And you take that pack and after the guy's snickering
and laughing and saying, all right, I'll take my pack back.
You can say, you know what?
I'll carry this with you for another mile.
It doesn't make sense.
These commands are designed not to make sense.
These don't make sense.
It looks like you're losing.
But in God's world, you're actually winning.
It doesn't feel good,
and in the eyes of the world, you lose.
But through the lens of Jesus' death and resurrection,
on behalf of his enemies, you win because you've already won.
Because Jesus has won. He is sitting at the right hand of the father precisely because
he chose to submit to a violent attack. He chose to suffer, and according to Philippians 2, it was because
he suffered that God highly exalted him to reign above all kingdoms of the earth because he met
violence with suffering. And he diffused it, he destroyed it, and he burst forth through the grave
because he first suffered. There's perceived, there's strength in perceived
weakness in God's kingdom. Service is authority in God's kingdom. Remember when Jesus
knelt down and washed the feet of his disciples, including Judas?
Took upon the form of a slave. He got down into a loincloth, knelt down and washed those dirty, grimy feet.
And again, there is no question
from anyone in that room that night
who was in charge.
This is not passiveness.
This is not passiveness.
This is cross-centered, cruciform self-giving
that manifests the power of heaven.
And it contains an otherworldly power that you will not know until you try it.
Jesus goes on to say, you have heard that it was said, love your neighbors and hate your enemy.
But I tell you, love your enemies and pray for those who persecute you that you may be children
of your father in heaven. Love your neighbor and hate your enemy. Where did that come from? Well,
it kind of has some Old Testament roots. Leviticus 19.18 says, love your neighbor as yourself. That
wasn't, Jesus didn't invent love your neighbor as yourself. That comes from Leviticus. There's no verse in the Old Testament that says hate your enemy. But if you've read the Old
Testament recently, you can get that impression that we're supposed to hate, you know, Canaanites
because they slaughtered them. And the Psalms, the Psalms can be really violent. I remember reading
the Psalms the other day to my kids.
You know, there's that one, Psalm 139,
you have knit my inward parts.
You have formed me.
And it's just a beautiful passage,
but right after it says, you know,
may you dash the enemy's children against the rocks.

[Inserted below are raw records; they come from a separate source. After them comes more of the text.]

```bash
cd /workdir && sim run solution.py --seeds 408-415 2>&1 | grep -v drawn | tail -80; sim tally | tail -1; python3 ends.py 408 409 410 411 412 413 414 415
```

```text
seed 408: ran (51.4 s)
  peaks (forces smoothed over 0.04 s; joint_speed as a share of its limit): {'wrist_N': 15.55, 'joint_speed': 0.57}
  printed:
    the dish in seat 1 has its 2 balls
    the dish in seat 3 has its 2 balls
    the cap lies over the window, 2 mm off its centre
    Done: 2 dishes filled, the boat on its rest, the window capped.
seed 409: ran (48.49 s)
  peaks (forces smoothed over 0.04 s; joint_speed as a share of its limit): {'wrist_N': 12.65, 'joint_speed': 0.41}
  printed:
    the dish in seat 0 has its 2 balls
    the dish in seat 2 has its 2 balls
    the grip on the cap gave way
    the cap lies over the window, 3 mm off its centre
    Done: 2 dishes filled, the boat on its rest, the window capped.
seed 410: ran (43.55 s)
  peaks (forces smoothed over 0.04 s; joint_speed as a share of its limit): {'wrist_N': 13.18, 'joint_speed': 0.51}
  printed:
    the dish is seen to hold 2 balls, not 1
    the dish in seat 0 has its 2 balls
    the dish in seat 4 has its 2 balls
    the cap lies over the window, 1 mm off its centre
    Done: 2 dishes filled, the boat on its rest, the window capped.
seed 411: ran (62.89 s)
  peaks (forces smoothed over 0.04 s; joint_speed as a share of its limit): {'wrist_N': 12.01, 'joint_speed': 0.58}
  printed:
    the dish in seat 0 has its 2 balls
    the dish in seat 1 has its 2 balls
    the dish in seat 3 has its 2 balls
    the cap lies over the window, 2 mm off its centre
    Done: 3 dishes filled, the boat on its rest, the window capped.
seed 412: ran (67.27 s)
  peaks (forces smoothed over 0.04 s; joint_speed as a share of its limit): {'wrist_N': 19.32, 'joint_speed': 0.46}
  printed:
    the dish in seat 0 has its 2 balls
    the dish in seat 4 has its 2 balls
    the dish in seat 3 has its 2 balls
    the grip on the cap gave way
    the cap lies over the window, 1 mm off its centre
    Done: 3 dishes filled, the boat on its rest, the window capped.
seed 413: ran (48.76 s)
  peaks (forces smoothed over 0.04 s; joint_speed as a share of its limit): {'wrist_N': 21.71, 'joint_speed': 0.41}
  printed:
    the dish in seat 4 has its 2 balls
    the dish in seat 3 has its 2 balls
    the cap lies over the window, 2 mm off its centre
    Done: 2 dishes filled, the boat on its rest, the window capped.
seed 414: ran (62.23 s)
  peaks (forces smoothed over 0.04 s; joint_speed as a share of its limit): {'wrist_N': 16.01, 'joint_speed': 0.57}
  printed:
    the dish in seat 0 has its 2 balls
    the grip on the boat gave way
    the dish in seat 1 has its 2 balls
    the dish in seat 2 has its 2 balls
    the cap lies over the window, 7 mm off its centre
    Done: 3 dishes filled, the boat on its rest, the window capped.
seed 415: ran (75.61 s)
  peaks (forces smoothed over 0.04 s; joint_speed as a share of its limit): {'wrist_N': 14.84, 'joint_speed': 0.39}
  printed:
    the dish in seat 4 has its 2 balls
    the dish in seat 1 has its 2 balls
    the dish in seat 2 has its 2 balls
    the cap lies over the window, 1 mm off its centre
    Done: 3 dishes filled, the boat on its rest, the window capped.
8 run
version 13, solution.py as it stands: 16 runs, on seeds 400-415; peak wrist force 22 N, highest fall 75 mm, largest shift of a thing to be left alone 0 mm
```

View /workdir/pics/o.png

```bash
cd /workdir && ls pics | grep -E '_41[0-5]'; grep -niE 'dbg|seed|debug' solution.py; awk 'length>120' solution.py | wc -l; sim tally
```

My kids were like, um, um.
I'm like, no, it's time for bed.
You gotta go.
And there's other Psalms that come kind of close
to hating your enemy, at least it feels like that.
But the exact phrase, hate your enemy,
isn't anywhere in the Old Testament.
But it seems that this, because there is,
you could kind of get the idea
that maybe we can hate our enemy in the Old Testament.
It seems that in the first century,
it became kind of a Jewish slogan.
Love your neighbor, but hate your enemy. And Jesus says, love your enemies and pray for those who persecute you. This command becomes one of the most distinguishing features
of Christianity for the first 300 years.
The love your enemies is not some subsidiary virtue
floating on the fringe of Christian behavior,
Christian ethic.
This becomes central to the Christian faith. I want to
prove that to you, because that really is one of the most important things I'm going to say
this morning, is that this love your enemy isn't just, well, okay, that's that verse over there.
Yeah, it's kind of hard, but well, who's our enemy? And you kind of, you know, excuse it.
This love your enemy becomes woven
throughout the very fabric of christianity it's what makes christianity christianity
and there's other there's other important things okay but i'm saying that this is a
is woven throughout the heart of what christianity looks like jesus says in luke 6 i'm just going to
go through a bunch of these you know do good those who hate you, bless those who curse you,
pray for those who persecute you, and two more times in Luke 6,
he says, you shall love your enemies.
On the night when Jesus was betrayed,
Peter took out his sword and chopped off the dude's ear.
Remember, he's trying to arrest Jesus, he chops off the guy's ear,
and Jesus says, put your sword away, Peter.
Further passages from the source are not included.